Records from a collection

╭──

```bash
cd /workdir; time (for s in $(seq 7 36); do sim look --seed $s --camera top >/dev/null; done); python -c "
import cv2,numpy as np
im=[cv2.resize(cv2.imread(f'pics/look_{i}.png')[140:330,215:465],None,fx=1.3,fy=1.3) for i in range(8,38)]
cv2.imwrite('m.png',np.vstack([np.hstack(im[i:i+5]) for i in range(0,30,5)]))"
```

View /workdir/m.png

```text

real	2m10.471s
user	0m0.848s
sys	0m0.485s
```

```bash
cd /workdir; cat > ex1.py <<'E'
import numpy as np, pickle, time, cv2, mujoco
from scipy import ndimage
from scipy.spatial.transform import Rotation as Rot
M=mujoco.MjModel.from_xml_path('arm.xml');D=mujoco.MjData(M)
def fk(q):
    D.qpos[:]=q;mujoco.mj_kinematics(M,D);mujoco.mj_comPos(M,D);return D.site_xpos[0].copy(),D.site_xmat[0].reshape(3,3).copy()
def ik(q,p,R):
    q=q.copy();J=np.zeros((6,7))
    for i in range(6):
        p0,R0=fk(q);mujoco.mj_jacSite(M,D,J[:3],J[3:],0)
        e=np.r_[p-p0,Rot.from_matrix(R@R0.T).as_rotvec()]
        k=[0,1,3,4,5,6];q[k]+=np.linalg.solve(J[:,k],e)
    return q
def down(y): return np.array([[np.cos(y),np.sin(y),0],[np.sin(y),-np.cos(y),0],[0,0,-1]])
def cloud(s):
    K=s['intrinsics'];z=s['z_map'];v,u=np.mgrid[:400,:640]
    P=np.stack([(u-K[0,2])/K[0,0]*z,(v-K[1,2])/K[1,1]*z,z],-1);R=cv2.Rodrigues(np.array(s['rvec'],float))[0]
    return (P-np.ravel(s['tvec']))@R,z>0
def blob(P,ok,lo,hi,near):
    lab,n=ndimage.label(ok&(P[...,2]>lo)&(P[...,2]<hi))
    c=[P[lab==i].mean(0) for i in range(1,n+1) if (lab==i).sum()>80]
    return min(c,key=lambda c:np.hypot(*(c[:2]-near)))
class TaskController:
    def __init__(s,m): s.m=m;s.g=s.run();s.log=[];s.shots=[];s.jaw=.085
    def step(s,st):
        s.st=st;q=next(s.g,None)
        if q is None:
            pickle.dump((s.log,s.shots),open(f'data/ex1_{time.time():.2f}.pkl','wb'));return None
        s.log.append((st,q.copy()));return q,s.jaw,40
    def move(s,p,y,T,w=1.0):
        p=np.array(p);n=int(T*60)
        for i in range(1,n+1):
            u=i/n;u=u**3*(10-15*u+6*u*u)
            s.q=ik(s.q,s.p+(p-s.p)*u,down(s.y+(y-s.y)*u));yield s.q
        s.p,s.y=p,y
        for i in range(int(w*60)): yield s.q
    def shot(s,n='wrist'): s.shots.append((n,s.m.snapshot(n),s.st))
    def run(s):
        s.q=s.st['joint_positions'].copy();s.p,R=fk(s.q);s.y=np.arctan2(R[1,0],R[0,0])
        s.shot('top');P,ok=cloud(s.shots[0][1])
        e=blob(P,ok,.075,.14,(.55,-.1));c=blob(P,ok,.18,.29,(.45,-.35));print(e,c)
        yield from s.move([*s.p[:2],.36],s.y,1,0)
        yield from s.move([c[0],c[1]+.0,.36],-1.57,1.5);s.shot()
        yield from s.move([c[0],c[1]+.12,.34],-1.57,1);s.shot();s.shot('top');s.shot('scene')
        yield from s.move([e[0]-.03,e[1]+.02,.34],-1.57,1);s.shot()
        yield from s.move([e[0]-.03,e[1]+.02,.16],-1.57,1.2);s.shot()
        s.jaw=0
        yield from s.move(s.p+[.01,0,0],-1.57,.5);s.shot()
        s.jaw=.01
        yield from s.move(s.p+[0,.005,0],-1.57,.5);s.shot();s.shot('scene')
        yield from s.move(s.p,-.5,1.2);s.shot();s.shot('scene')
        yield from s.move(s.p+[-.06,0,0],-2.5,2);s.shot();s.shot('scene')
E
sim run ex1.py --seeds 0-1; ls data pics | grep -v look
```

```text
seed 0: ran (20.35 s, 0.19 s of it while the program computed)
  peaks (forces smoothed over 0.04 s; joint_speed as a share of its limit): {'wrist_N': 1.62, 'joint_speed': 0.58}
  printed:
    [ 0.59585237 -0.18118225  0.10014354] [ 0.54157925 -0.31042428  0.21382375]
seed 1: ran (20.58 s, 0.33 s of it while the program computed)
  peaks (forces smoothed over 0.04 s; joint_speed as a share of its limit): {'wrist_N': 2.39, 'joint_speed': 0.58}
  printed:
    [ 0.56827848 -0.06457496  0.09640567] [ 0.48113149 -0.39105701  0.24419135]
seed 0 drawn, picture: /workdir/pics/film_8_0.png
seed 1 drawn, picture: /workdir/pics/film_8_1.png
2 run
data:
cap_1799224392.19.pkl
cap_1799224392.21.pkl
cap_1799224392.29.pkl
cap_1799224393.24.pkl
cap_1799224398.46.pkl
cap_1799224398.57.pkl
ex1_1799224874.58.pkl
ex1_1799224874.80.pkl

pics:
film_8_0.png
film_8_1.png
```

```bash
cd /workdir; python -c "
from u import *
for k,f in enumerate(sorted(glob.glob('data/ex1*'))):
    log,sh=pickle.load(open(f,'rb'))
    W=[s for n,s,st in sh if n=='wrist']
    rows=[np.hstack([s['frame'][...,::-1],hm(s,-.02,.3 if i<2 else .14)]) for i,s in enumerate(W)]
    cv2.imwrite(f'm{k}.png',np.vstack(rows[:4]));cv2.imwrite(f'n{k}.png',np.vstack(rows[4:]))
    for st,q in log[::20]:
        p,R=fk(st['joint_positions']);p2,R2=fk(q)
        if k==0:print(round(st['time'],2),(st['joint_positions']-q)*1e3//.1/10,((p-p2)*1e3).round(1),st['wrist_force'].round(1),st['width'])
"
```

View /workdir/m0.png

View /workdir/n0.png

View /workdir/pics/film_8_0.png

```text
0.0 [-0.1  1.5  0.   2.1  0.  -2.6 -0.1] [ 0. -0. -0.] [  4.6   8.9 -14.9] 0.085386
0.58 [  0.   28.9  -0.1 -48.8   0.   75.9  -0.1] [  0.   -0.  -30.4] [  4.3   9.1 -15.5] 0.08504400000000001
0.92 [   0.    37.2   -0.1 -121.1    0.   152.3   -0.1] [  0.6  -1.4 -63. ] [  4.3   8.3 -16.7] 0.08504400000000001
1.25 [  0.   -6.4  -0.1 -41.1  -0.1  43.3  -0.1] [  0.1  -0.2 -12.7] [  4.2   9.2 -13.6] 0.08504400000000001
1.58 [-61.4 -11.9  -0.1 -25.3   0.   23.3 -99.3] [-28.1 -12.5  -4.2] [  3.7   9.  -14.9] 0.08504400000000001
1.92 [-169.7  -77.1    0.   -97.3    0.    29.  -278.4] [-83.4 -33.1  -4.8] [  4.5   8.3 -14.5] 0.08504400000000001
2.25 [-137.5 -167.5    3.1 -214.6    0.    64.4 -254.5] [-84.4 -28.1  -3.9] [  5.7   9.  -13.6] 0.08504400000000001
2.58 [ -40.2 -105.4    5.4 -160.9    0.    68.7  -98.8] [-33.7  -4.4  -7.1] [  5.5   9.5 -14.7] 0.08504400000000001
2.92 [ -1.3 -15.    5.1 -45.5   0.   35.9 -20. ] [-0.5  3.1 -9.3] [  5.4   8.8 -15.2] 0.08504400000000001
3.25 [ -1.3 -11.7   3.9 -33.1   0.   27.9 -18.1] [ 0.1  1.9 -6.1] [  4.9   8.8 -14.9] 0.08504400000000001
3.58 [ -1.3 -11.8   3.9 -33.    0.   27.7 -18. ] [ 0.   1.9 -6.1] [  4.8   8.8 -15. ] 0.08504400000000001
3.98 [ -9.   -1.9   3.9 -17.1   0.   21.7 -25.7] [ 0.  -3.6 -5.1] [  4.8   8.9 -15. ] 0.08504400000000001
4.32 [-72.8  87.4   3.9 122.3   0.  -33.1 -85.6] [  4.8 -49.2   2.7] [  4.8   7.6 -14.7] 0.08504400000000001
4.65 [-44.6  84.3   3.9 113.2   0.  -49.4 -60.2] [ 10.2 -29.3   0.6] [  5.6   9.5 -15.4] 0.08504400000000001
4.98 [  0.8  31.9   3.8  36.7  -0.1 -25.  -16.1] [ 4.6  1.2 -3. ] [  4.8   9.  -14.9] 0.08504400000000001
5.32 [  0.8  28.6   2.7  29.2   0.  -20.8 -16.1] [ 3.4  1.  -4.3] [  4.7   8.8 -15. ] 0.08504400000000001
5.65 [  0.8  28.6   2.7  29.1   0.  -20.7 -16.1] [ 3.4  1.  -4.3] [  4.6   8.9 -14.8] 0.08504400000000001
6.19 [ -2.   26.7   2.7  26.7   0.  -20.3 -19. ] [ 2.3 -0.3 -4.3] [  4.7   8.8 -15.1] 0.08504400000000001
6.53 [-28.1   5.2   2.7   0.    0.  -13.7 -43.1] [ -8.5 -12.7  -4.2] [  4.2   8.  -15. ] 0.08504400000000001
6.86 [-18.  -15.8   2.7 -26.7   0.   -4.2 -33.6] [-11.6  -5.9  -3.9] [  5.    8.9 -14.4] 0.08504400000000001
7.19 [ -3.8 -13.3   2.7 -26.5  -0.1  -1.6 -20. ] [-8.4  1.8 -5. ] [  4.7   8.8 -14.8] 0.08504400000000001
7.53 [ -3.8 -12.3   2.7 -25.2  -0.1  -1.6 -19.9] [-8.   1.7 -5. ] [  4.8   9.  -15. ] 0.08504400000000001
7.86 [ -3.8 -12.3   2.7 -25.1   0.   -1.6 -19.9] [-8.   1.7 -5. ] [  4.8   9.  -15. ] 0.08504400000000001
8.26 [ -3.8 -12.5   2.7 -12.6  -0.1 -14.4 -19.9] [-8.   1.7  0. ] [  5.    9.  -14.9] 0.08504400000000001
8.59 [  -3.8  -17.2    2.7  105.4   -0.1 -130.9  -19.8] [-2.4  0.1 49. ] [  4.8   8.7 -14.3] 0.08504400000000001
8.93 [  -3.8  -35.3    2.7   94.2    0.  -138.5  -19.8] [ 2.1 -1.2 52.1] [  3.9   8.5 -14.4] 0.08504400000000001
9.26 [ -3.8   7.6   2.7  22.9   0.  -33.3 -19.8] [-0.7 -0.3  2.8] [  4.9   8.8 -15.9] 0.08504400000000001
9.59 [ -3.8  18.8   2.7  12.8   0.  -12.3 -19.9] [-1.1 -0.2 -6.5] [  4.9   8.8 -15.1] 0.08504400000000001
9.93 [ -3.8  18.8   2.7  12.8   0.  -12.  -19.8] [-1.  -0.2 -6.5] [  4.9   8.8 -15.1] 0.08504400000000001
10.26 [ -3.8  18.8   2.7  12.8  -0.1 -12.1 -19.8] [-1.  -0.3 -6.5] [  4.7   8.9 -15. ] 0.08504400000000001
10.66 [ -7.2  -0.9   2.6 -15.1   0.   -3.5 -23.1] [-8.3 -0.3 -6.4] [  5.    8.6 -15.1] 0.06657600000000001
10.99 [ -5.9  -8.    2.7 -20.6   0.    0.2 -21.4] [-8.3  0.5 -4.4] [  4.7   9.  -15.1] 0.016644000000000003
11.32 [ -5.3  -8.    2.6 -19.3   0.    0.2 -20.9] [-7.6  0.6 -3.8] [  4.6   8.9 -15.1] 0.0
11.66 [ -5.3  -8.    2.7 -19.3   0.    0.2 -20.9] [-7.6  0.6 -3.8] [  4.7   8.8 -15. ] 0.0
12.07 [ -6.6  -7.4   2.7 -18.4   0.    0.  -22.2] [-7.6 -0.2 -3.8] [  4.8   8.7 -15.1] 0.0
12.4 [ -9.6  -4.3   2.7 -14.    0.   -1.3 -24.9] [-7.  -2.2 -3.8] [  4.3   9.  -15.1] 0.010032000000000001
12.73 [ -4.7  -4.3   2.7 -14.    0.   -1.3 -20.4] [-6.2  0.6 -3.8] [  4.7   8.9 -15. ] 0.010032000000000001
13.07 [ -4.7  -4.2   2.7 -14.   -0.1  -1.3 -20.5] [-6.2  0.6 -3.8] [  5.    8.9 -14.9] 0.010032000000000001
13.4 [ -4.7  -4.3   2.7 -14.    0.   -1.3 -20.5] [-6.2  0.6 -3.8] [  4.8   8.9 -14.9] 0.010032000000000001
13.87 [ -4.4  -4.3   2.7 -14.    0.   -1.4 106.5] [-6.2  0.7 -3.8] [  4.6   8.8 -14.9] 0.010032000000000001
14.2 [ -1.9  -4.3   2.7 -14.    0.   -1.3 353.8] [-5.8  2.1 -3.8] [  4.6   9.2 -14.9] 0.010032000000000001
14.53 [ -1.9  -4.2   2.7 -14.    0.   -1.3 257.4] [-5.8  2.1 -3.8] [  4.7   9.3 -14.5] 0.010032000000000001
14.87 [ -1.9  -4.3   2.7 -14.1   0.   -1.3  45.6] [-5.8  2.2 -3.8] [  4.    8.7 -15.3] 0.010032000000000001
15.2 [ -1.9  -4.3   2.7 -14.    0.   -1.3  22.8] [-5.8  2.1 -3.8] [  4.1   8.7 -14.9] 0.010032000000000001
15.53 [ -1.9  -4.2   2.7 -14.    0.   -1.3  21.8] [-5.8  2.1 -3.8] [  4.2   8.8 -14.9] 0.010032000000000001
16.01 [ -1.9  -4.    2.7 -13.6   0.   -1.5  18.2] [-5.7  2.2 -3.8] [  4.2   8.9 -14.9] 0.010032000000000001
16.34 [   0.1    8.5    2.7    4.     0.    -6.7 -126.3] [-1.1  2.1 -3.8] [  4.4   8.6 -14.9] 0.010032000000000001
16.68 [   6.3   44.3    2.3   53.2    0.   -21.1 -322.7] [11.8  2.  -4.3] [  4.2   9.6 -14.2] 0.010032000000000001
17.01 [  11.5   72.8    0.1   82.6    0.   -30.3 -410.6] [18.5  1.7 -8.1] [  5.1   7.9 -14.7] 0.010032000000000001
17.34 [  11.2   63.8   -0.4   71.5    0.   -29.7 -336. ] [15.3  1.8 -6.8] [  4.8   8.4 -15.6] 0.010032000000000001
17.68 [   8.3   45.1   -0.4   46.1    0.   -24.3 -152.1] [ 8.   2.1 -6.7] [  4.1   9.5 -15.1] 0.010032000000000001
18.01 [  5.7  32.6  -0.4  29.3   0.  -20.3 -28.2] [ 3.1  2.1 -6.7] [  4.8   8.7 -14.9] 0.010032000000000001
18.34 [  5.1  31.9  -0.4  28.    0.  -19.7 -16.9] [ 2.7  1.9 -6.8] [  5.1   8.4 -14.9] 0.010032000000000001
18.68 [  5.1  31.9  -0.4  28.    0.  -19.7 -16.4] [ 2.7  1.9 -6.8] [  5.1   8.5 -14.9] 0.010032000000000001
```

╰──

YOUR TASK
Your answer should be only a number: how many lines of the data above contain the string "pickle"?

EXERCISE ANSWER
3